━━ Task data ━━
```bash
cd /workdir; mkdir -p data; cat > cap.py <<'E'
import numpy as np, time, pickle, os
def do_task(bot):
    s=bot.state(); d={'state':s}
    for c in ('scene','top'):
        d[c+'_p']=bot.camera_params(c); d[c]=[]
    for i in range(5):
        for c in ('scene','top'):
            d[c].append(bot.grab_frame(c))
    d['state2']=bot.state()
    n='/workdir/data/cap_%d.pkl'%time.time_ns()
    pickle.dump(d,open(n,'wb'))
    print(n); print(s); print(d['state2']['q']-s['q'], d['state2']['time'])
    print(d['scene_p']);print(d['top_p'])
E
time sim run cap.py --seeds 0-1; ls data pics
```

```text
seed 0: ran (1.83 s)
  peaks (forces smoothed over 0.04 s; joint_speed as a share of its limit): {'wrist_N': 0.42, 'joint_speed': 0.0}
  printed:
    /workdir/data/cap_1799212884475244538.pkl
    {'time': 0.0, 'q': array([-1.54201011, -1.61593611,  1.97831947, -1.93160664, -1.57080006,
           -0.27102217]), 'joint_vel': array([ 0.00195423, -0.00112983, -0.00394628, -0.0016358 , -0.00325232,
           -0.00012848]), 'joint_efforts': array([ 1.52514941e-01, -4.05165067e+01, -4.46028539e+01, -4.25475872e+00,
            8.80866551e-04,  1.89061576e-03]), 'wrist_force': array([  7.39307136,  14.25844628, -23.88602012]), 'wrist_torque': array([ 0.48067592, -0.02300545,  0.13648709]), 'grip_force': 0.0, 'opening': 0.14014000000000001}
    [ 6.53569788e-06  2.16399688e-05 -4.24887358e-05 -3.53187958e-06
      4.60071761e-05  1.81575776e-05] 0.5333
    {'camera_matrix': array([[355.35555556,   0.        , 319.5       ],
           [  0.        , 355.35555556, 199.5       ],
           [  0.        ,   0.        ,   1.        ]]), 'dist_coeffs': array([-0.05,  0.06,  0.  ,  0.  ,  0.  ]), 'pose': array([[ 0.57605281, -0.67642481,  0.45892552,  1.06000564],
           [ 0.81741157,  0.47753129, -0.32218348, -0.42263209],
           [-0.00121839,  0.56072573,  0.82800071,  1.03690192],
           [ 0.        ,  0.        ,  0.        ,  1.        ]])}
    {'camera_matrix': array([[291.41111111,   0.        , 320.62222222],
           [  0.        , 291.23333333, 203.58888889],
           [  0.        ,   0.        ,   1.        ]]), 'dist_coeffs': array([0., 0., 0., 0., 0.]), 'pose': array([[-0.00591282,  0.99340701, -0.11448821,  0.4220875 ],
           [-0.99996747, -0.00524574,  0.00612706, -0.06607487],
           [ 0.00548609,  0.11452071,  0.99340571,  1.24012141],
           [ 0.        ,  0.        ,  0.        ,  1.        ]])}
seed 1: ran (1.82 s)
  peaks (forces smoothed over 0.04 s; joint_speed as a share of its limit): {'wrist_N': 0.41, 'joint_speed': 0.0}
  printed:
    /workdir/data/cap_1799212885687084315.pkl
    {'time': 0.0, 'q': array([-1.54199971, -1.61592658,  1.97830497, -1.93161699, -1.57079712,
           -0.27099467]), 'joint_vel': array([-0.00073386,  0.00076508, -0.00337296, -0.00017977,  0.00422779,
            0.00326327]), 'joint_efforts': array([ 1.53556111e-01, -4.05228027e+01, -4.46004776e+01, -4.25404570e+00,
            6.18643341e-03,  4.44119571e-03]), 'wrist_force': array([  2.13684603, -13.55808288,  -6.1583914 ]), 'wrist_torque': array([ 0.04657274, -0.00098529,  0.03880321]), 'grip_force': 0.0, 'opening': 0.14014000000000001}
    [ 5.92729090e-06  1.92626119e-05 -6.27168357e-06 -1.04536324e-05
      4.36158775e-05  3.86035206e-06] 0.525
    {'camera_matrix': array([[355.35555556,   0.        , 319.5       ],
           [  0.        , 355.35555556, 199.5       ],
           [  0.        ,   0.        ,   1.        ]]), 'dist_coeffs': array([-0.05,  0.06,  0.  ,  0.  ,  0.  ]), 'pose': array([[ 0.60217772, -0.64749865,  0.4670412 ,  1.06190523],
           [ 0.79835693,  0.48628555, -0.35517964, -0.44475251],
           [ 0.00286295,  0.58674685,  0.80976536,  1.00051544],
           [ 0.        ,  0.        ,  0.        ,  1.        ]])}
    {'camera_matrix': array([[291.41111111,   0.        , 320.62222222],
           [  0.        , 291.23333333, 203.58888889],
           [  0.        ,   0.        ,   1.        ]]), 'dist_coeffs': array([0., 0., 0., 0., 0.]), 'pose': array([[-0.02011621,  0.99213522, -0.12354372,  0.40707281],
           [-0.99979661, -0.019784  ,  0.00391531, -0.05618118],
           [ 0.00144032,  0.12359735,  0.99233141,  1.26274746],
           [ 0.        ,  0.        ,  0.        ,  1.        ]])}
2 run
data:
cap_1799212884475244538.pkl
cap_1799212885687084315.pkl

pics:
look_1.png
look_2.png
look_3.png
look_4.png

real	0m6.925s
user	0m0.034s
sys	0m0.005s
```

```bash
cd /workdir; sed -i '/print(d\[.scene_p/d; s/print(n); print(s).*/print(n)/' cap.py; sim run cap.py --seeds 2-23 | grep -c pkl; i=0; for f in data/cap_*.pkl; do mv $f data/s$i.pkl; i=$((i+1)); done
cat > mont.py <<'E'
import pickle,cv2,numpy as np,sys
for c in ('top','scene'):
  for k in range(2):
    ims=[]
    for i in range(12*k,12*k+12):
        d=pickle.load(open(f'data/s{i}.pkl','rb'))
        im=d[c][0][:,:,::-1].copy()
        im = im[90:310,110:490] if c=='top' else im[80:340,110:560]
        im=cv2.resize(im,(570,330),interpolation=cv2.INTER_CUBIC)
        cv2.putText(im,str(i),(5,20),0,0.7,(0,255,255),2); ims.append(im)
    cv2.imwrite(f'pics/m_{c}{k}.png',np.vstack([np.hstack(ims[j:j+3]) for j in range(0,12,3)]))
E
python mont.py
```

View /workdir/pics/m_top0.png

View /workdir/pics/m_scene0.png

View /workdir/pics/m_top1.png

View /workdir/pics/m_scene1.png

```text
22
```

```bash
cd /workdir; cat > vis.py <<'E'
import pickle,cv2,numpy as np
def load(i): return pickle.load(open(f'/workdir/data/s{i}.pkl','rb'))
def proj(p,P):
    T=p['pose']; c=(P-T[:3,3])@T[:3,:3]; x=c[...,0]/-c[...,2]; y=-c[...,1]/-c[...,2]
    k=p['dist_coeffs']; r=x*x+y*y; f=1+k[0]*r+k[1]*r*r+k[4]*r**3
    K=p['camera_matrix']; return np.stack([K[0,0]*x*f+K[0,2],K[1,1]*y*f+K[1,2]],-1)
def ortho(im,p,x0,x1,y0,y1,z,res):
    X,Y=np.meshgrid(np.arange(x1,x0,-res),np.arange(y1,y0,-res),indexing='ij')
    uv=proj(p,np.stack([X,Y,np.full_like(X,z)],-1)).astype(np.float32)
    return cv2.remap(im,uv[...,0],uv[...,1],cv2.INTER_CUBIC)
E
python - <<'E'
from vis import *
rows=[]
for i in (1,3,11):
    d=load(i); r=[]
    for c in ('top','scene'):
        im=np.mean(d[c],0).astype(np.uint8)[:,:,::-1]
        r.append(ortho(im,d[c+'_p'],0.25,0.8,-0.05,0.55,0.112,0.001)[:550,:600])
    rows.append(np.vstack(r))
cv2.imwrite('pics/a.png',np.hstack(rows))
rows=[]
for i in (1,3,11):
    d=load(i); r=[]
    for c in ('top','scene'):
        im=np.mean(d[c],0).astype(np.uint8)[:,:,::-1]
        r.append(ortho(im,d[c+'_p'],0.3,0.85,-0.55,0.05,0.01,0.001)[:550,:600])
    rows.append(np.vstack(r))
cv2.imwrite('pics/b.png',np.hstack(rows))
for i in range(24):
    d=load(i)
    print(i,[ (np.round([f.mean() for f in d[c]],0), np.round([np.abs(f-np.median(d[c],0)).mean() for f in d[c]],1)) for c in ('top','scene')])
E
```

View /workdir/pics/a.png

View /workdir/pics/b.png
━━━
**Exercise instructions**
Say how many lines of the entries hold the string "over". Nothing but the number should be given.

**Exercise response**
2